In Matlab if you want to get the pixel value at site [m,n] in an array A, say, you can use just A(m,n).

Some of the files you will use are stored as .mat files. Use load filename.mat to load up the data in those files in Matlab. Try help load to see what that does.

The file badpixels.mat contains a mask which is 1 where there is a bad pixel and 0 otherwise. You will need to iterate over each bad pixel site in the corrupted picture corrupted.tif. To find the bad pixel sites automatically you can use the find function in Matlab. You could also try to find each missing block manually but that is tedious and you’ll probably get it wrong.

[j,i]=find(mask==0) finds all the sites in the 2D array mask which satisfy the condition that the pixel value at that site is 0, and returns the row, column index in the vectors j and i.
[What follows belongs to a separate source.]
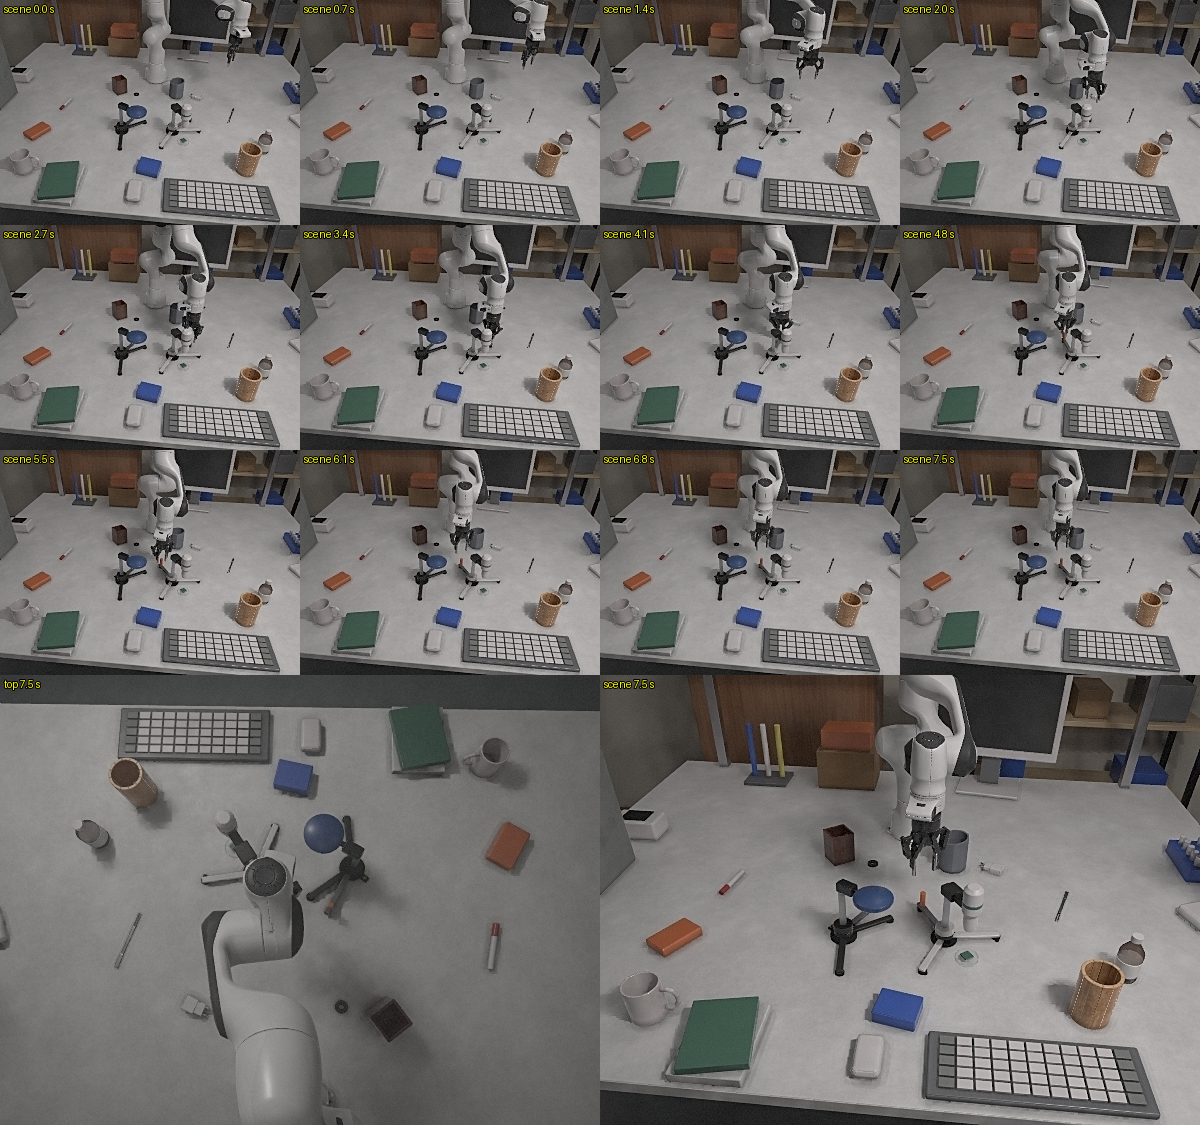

[p]=find(mask==0) finds all the sites in the 2D array mask

which satisfy the condition that the pixel value at that site is 0, and returns the vector index in the vector p. You can think of p as the pixel site locations indexed in raster scan order. So the element (10,6) for instance, in a 2D array would have a 1D index (10 − 1) ×H + 6 into the 2D array. If the pixel value at (10,6) is 0 in this case then the corresponding value entered in p = (10 − 1) ×H + 6

To see how to use find you should try it yourself on a matrix which you make up for testing.

Final Comments
Using PDEs alone to infill pictures isn’t that successful. You will have seen that its relatively easy to fill in the holes where they are not surrounded by much texture, but textured areas are tricky. It turns out that things like stochastic image models and patch based or Bayesian methods work quite alot better. Recently there has been interesting success using direct Machine Learning.

If on the other hand you can find some way to access that function f(x,y) then you’re on to winner. As you will have seen, with f() = 0 the PDE can’t really infill any detail in the hole. However, with the right f(), the PDE is able to infill detail quite well. Some recent ideas in image editing allow users to play with mixing f() functions (or details) with different pictures. The results are quite stunning when applied correctly.

See the work of Patrick Perez in Poisson Image Editing and Francois Pitie in Colour Transfer.


 
[1] It turns out that this is test footage from the set of a summer blockbuster in 2004 that www.sigmedia.tv worked on.
[2] All cinema compositing software now has some kind of tool for inpainting built in. This includes Adobe Photoshop.